Another major factor for this aggressive movement has been the heightened volume of M&A deals which has been a boon to the sector.
“U.S. Health Care M&A totals $347 billion this year-to-date, and never in a YTD period has a sector had so much volume as Healthcare,” says Dealogic. The next biggest YTD volume for the top sector was Telecoms with $292 billion in 1999 YTD.
In fact, Dealogic reports that U.S. Health Care volume this YTD exceeds all full year volumes for the top sector in every year except 1999, when Telecoms finished the year on $462 billion, including exceeding last year’s full year volume for U.S. Health Care which was $323 billion.
Jason Gerberry, Managing Director, Equity Research at Leerink Partners believes there will continue to be significant M&A activity this year as well as next year.

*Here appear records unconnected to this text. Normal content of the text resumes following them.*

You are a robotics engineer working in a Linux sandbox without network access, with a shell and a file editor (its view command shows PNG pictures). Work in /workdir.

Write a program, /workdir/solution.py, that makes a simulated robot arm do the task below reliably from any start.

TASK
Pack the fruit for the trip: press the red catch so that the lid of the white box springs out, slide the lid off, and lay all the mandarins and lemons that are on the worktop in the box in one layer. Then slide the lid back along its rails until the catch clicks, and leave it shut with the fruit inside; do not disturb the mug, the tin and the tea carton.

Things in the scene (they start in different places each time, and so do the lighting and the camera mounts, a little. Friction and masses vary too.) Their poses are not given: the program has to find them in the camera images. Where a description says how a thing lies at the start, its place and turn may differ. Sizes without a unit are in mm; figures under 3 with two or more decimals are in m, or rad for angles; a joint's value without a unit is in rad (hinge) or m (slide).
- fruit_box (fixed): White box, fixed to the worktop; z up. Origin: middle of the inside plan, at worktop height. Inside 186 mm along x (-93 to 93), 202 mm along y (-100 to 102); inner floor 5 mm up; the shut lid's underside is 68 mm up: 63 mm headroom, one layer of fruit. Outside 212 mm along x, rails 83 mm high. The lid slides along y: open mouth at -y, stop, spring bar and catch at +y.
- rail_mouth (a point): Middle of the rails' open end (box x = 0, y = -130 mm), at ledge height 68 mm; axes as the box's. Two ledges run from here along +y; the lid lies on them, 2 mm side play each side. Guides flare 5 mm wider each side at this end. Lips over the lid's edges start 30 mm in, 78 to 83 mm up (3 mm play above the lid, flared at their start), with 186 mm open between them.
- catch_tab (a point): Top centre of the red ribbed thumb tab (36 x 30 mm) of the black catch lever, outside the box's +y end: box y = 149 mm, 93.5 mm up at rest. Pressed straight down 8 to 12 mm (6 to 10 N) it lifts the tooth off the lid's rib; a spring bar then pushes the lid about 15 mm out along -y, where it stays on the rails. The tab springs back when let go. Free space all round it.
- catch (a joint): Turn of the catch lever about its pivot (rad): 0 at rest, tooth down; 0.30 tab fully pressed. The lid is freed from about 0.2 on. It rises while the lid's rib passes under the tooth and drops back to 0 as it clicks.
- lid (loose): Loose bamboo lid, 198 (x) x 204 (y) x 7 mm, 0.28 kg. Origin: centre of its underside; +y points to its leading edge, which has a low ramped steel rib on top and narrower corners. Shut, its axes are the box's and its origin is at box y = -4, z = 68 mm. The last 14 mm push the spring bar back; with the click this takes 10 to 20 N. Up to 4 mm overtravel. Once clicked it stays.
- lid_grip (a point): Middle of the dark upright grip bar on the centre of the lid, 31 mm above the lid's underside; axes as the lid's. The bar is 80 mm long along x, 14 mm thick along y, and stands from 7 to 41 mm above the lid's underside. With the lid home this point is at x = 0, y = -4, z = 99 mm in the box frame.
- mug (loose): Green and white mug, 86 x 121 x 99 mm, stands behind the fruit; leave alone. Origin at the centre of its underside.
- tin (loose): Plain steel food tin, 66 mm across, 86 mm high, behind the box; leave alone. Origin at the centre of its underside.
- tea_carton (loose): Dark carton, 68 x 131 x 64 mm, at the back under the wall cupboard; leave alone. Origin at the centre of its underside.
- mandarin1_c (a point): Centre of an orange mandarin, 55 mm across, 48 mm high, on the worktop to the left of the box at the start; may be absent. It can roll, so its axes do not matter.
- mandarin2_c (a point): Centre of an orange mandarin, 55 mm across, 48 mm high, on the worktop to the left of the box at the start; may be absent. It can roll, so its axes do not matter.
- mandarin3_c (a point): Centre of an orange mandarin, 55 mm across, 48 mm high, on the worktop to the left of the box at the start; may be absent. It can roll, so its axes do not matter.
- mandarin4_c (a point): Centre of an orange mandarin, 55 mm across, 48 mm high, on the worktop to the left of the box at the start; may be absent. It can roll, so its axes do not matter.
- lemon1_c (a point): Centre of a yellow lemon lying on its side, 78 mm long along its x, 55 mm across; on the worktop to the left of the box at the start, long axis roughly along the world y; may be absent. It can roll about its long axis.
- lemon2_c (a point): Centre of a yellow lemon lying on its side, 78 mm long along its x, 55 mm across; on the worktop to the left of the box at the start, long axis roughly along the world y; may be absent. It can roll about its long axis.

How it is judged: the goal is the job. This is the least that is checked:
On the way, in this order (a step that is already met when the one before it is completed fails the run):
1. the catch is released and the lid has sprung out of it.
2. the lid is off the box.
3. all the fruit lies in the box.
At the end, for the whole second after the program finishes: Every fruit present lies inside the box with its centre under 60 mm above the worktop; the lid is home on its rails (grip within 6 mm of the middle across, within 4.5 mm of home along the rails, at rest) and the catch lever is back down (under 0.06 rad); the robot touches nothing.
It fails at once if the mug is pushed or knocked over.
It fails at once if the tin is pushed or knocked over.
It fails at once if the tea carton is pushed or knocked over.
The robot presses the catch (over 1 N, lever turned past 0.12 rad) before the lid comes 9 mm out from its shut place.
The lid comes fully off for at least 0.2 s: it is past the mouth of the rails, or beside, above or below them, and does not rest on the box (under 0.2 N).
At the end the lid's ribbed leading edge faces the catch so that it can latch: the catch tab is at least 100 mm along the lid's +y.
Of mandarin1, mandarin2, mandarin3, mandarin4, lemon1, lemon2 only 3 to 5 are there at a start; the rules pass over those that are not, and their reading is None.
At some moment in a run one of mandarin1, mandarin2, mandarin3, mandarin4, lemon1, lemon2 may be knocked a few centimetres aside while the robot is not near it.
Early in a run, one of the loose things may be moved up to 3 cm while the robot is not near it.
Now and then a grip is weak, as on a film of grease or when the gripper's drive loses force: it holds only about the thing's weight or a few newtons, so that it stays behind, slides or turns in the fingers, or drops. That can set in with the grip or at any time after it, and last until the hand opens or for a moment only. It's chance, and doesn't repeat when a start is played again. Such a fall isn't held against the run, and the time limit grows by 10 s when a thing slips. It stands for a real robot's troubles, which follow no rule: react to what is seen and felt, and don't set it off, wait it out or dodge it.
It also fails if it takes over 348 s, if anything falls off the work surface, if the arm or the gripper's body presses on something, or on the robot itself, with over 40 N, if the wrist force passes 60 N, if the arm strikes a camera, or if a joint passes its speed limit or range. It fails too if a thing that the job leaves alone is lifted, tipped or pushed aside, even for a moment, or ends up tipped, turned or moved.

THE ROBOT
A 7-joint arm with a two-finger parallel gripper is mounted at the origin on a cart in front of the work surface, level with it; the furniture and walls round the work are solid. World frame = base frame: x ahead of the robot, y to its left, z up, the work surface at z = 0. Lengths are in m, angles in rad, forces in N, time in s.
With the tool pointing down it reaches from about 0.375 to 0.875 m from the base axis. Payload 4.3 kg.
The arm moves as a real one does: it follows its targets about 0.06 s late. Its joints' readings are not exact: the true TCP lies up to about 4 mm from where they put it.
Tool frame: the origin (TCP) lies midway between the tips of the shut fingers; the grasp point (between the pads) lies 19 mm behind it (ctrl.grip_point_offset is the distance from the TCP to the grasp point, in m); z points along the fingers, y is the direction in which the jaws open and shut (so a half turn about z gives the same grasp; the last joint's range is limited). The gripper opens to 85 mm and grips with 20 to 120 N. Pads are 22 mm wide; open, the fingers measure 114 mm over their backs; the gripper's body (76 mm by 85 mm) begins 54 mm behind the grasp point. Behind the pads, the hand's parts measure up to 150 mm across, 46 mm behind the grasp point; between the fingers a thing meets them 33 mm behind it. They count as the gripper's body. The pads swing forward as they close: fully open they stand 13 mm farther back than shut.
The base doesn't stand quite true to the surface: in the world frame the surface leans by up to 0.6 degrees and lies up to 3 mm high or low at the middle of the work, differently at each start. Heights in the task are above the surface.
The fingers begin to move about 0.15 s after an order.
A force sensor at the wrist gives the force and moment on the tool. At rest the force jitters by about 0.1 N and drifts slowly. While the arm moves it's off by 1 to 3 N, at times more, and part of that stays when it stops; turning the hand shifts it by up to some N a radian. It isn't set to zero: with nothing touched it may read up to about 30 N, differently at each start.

“We see Allergan poised to engage in major M&A activity with Monday’s divestiture of their generics unit, which cleaned their balance sheet arming them with cash to pursue high growth biopharma targets,” notes Gerberry.
He also points out that Pfizer (PFE) has communicated a desire to do a tax inversion deal and may look to engage in “a merger of equals,” which gets around any of the restrictions outlined in the U.S. Treasury Notice (Sept. 2014).
Meanwhile, Stovall believes a partial explanation for health care’s weighting upsurge is due to widening representation by the high-growth biotech sub-industry from a sub-10% weighting in 2001 to a near 22% exposure today.
And Gerberry is of the opinion that: “some of these biopharma companies that have redomiciled to Ireland (for tax purposes) may look to move quickly and acquire U.S. biopharma companies before the U.S. enacts any legislation that prevents these companies from the practice of EPS stripping, e.g. using debt to shield taxes on U.S. derived profits.”
Stovall also notes that: “Despite a near doubling in weighting since early 2011, we [S&P Capital IQ] still recommend an overweighting to Health Care.”
As of the close of the market yesterday, the Health Care sector was still the leader of the pack YTD, up 9.1%, with Consumer Discretionary not far behind, up nearly 8.4%.